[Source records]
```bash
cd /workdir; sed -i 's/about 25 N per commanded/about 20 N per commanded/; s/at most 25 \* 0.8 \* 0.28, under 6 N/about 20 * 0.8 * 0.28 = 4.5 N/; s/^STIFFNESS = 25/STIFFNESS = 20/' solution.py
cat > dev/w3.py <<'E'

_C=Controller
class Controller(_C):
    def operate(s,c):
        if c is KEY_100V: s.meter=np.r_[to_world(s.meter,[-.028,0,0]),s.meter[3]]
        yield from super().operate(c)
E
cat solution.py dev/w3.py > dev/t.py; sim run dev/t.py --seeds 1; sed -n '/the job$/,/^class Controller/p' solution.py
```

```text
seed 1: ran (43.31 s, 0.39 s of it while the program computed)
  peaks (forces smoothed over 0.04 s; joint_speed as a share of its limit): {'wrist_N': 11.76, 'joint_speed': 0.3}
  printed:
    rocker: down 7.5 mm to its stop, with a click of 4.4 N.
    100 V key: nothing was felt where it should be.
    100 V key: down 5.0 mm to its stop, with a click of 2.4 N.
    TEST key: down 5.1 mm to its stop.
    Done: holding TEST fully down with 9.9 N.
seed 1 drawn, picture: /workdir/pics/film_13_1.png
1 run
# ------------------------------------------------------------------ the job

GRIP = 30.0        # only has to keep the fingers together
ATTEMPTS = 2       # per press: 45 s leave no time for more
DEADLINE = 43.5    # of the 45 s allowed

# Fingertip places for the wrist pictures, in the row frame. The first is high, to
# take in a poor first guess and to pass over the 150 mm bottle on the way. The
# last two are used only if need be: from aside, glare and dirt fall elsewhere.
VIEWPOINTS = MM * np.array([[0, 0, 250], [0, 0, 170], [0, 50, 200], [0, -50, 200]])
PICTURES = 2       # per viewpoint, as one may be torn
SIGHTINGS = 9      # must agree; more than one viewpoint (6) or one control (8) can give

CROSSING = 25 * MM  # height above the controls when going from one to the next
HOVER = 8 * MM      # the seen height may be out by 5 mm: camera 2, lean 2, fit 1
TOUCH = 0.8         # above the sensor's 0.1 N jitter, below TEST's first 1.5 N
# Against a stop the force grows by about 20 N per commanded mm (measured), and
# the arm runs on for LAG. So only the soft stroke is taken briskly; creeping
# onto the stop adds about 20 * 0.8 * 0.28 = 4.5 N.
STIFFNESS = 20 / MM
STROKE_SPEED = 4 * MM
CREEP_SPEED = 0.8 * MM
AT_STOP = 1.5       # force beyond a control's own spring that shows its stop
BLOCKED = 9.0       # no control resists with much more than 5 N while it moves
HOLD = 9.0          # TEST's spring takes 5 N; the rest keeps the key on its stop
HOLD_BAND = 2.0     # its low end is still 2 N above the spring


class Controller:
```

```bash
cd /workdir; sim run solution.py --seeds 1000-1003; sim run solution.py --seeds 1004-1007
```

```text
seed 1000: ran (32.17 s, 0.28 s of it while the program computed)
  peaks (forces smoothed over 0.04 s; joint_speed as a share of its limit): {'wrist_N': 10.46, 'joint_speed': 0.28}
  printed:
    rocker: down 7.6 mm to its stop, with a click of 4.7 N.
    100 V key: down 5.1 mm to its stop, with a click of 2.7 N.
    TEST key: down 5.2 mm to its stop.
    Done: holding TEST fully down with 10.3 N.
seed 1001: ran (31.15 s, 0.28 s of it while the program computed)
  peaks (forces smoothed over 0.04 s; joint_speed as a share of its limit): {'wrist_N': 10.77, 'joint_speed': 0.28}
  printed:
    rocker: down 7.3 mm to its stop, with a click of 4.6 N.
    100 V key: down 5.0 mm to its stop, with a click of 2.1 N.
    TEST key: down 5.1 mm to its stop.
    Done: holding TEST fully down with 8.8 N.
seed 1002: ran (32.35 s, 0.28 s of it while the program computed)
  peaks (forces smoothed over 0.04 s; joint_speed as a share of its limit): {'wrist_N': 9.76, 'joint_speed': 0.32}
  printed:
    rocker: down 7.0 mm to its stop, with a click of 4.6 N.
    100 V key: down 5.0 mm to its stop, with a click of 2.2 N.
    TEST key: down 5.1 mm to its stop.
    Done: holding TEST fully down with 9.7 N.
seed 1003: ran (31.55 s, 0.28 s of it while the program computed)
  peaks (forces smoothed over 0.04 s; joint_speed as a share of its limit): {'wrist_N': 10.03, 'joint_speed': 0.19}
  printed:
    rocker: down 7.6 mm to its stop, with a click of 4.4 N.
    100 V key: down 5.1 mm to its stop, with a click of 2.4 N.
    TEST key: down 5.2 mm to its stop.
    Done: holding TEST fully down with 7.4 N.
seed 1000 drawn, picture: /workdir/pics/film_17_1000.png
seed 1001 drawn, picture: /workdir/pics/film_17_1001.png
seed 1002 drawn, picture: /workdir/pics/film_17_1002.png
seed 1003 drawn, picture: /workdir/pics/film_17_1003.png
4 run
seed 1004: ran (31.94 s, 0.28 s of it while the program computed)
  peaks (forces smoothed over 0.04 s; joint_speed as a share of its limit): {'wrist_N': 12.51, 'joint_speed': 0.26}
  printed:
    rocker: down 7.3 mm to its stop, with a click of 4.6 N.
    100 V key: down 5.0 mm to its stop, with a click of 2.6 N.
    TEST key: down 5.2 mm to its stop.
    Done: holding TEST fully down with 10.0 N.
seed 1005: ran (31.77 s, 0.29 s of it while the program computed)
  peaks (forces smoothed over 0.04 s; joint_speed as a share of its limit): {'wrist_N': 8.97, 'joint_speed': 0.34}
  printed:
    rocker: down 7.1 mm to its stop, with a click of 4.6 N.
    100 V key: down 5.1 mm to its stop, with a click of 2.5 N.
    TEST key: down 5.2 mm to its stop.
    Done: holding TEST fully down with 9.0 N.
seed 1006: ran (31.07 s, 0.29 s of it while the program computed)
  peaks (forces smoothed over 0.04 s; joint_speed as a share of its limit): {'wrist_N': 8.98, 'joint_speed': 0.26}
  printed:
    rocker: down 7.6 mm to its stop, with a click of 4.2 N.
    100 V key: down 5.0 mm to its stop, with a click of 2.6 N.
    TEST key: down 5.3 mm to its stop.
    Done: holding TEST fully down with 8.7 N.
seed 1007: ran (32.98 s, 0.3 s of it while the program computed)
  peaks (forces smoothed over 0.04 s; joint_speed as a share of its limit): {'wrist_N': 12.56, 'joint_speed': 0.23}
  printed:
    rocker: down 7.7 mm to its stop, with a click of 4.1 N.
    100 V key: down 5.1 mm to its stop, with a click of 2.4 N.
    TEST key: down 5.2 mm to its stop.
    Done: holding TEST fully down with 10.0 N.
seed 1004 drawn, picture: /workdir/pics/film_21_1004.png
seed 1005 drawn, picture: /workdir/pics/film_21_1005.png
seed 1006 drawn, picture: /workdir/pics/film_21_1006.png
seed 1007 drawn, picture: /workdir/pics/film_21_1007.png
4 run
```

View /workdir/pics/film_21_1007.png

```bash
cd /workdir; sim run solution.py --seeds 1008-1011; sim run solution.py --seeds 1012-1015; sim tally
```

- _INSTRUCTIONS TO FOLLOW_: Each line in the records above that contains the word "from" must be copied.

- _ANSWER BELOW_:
        yield from super().operate(c)
# last two are used only if need be: from aside, glare and dirt fall elsewhere.
CROSSING = 25 * MM  # height above the controls when going from one to the next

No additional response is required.